A balanced general houseplant feed (roughly even N-P-K) is exactly right — it is grown for foliage, so steady, moderate nitrogen for healthy leaves is the goal, not a bloom or root formula. Buddhist Pine is an easy, light foliage feeder — a half-strength balanced liquid feed through the growing months keeps it green without forcing weak, sappy growth.

How often should I feed buddhist pine?

Feed monthly through spring and summer with a balanced liquid fertiliser at half strength; stop in autumn and winter when growth slows. Feed monthly through spring and summer with a balanced liquid fertiliser at half strength; stop in autumn and winter when growth slows. Treat that as monthly between spring through early autumn (roughly March to September); ease off in autumn and stop entirely in the low light of winter.

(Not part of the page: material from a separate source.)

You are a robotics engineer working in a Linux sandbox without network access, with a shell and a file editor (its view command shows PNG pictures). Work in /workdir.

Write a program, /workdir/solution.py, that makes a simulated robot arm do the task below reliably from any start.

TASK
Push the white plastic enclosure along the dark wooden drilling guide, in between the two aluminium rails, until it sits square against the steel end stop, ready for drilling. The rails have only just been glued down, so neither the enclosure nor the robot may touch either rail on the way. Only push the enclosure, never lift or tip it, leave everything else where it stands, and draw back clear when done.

What strength of feed for buddhist pine?

Half strength is the safe default for buddhist pine — houseplant feeds are formulated strong, and the diluted dose is gentler on the roots while still ample for foliage.

What does over-feeding buddhist pine look like?

Brown, crispy leaf tips and edges with no sign of underwatering. A white, crusty salt deposit on the soil surface or pot rim. Weak, pale, stretched new growth that flops. Lower leaves yellow and drop while the soil is correctly watered. Feeding buddhist pine year-round on a fixed schedule, including dark winter months, is the most common mistake — it cannot use the nutrients in low light and the surplus simply burns the roots and crusts the soil.

Should I flush the soil of buddhist pine?

Flush the pot of buddhist pine with plain water until it runs freely from the base every couple of months in the feeding season — it washes out the fertiliser salts that cause brown tips.